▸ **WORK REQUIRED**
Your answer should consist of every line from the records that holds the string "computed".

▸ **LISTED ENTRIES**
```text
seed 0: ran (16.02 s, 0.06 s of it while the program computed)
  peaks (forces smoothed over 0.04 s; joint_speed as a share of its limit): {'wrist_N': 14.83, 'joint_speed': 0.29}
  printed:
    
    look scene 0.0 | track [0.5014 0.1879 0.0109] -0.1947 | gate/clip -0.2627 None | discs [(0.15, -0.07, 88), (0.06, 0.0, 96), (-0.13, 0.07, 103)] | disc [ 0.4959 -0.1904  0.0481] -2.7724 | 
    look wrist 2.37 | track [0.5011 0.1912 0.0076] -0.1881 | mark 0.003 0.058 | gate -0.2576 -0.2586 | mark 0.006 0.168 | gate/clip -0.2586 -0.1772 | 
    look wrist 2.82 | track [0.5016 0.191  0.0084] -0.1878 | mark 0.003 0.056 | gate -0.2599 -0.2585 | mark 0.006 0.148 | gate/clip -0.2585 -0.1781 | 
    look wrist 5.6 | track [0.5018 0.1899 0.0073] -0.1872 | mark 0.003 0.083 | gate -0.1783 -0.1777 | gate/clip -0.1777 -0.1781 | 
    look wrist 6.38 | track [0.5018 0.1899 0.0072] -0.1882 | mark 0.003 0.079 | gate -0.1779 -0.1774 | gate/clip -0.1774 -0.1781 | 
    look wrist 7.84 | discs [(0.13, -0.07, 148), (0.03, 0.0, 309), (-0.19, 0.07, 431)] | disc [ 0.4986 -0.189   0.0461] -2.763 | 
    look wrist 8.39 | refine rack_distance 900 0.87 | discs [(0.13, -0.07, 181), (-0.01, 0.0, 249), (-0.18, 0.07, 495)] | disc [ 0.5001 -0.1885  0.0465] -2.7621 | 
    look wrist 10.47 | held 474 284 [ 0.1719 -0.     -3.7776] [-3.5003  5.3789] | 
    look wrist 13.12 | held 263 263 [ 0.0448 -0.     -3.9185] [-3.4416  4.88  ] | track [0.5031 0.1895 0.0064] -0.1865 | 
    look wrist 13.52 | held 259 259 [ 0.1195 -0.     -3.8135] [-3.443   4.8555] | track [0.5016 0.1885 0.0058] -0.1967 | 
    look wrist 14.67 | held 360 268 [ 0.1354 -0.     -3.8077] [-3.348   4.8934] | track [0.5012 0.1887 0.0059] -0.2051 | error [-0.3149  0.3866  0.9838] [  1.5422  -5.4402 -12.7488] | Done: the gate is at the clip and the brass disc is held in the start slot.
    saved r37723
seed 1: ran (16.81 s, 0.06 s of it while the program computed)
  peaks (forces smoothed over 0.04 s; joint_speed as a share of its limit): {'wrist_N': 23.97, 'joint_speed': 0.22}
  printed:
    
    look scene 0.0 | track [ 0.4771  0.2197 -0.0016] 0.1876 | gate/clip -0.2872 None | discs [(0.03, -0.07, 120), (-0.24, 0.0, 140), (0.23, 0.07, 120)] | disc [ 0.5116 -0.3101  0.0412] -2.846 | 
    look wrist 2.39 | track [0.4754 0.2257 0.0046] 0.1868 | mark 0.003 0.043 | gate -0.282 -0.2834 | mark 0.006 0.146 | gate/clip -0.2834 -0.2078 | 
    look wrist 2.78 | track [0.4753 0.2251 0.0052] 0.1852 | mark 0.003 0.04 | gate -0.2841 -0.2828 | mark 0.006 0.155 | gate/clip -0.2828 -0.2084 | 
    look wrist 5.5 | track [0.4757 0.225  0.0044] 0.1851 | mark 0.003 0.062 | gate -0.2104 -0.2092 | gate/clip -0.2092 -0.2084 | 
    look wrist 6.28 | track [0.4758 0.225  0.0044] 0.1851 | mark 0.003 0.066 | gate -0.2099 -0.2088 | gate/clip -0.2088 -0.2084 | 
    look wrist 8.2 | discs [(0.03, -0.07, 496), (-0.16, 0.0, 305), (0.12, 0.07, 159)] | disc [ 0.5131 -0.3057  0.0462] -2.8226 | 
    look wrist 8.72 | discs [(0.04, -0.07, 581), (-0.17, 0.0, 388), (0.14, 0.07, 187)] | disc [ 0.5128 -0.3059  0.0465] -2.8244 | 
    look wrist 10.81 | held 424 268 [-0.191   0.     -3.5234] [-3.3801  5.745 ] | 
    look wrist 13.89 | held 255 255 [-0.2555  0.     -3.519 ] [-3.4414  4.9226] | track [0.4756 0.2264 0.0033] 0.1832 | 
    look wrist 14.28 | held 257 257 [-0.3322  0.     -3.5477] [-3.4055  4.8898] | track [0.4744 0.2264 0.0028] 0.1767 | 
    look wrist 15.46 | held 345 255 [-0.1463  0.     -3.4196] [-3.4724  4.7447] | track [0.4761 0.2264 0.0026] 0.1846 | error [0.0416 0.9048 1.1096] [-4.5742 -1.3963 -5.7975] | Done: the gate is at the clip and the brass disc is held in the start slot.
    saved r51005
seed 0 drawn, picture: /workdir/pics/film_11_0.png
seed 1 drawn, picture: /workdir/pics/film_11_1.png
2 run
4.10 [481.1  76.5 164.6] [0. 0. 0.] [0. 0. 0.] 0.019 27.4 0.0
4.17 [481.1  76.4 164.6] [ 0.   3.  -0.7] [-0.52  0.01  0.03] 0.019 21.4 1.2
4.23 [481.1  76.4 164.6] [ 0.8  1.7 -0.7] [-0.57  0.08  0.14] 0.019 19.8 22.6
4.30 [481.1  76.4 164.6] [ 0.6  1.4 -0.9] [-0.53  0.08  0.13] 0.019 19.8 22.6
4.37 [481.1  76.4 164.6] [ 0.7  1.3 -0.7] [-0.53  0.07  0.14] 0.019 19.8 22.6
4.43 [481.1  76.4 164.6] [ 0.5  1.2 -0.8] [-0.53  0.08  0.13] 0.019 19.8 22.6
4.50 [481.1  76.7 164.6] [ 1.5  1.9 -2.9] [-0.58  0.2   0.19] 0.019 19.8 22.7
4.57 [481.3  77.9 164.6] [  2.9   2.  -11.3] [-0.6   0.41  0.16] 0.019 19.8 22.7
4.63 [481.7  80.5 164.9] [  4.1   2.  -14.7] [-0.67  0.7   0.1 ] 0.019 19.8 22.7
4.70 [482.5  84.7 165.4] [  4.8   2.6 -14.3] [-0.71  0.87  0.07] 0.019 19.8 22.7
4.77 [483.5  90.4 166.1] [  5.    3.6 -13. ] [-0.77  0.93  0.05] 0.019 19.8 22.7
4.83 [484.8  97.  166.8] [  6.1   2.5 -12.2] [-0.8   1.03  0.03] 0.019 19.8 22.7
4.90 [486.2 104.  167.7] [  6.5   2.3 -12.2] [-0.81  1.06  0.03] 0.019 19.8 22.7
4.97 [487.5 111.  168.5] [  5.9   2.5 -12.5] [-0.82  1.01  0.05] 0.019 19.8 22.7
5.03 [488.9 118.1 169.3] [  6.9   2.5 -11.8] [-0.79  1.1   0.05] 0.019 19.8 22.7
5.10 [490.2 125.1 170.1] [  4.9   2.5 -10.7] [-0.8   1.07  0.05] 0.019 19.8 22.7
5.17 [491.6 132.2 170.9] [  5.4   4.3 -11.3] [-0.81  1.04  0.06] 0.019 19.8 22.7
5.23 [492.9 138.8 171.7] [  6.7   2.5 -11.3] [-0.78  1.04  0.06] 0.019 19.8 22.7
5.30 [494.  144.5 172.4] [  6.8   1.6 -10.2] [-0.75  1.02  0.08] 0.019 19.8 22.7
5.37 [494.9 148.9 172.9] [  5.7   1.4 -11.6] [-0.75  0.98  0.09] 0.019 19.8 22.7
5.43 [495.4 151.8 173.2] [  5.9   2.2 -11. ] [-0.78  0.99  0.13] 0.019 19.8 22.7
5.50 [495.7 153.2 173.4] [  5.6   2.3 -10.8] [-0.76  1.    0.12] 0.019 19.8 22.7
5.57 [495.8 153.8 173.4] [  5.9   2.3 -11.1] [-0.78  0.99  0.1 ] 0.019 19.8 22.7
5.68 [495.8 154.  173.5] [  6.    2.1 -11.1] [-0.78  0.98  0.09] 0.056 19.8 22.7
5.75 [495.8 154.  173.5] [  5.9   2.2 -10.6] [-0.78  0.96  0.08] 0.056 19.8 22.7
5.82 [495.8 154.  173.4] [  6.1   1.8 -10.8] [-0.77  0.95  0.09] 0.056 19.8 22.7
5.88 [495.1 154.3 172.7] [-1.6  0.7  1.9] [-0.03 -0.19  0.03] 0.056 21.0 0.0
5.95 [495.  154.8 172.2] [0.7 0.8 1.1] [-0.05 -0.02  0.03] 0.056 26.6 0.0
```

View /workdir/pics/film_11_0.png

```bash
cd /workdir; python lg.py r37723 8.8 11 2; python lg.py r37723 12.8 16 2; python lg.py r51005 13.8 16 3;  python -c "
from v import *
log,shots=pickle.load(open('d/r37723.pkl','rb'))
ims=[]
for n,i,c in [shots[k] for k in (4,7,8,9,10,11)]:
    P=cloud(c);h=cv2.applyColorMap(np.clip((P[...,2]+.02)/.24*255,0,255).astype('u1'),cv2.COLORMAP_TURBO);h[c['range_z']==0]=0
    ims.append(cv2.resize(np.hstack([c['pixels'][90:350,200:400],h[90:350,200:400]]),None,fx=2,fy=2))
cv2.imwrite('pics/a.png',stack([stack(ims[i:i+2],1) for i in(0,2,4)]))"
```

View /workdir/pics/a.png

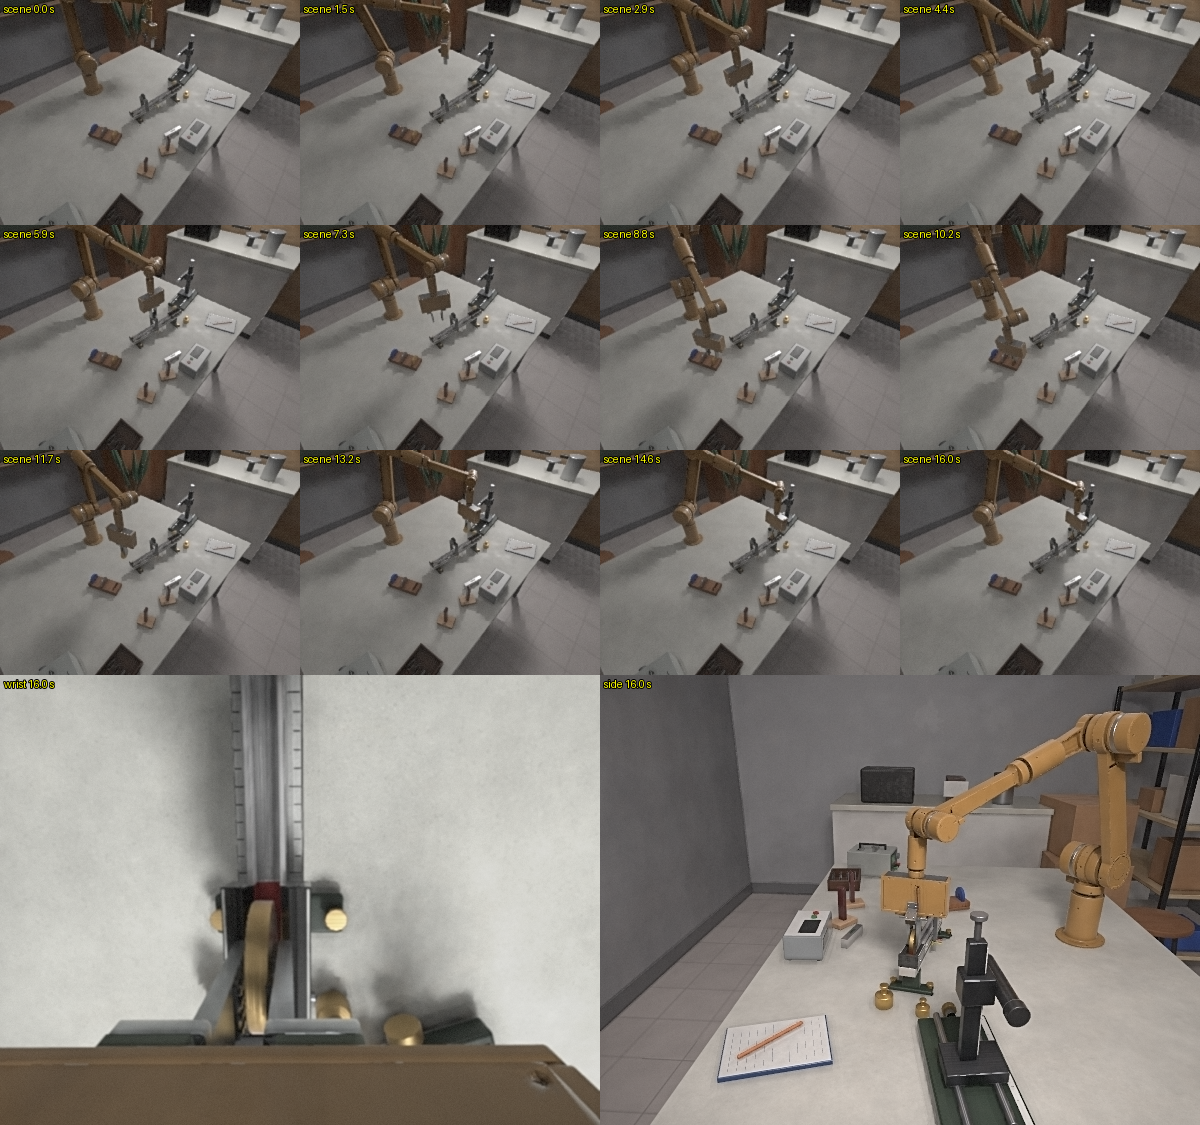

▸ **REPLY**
seed 0: ran (16.02 s, 0.06 s of it while the program computed)
seed 1: ran (16.81 s, 0.06 s of it while the program computed)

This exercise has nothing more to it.